Pursuant to 29 CFR 90.18(c) reconsideration may be granted under the following circumstances:

(1) If it appears on the basis of facts not previously considered that the determination complained of was erroneous;

(2) If it appears that the determination complained of was based on a mistake in the determination of facts not previously considered; or

(3) If in the opinion of the Certifying Officer, a mis-interpretation of facts or of the law justified reconsideration of the decision.

The TAA petition, filed on behalf of workers at P.C.C. Airfoils, Inc., Minerva, Ohio, engaged in activities related to blades and vanes for aerospace and land based turbo engines, was denied because the “contributed importantly” group eligibility requirement of section 222(3) of the Trade Act was not met. The contributed importantly test is generally demonstrated through a survey of customers of the workers' firm. Results of the survey revealed that customers did not increase their imports of competitive products during the relevant period. The subject firm did not import blades and vanes for aerospace and land based turbo engines during the relevant period. A domestic shift in production was cited as the cause of layoffs.

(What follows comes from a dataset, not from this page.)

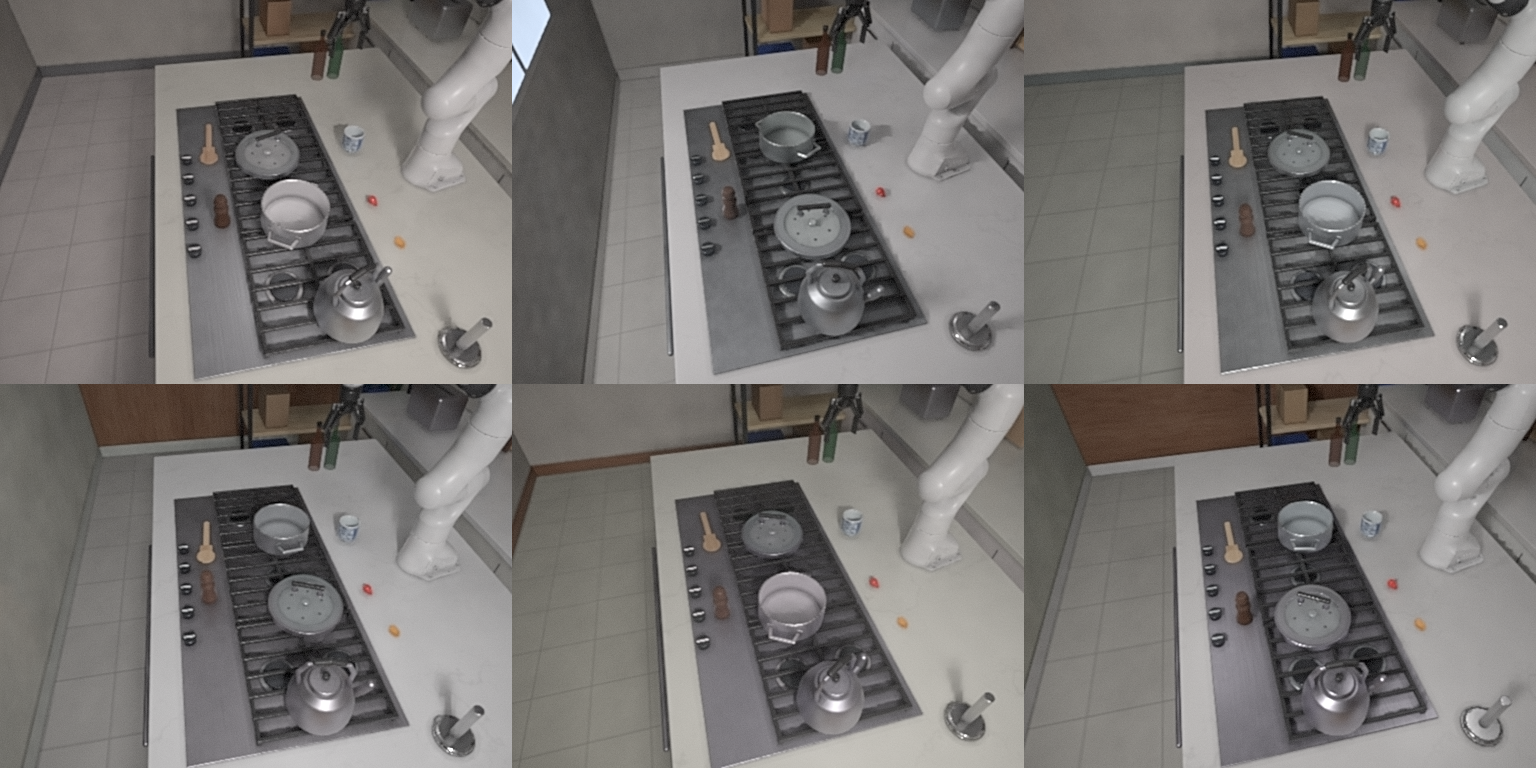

In requesting reconsideration, the petitioner(s) alleged that production equipment had been moved from the subject facility to an offshore facility. The petitioners further allege that company officials told them that their production work was shifting to this facility.

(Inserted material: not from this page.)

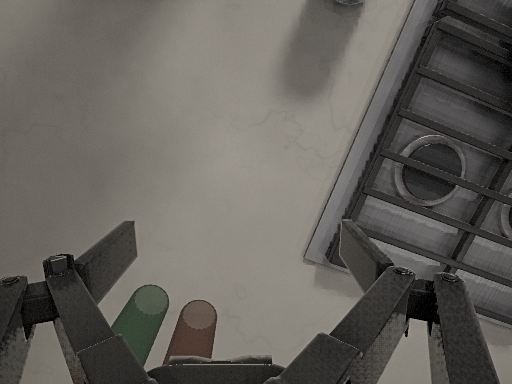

Upon contact with a company official, it was confirmed that the production equipment that was moved was shipped to the domestic facility cited in the original investigation. Further, it was confirmed that all production work that was shifted from the subject facility was transferred to this same domestic facility.

The petitioners also appear to claim that the company has purchased duplicate tooling for a foreign facility for the purpose of producing products like or directly competitive with those produced at the subject firm.

Upon further review, it was revealed that the foreign facility mentioned does not produce products like or directly competitive with those produced by the subject firm.

Finally, the petitioners state that employees had been told by company officials that the “finishing department will never return to Minerva”.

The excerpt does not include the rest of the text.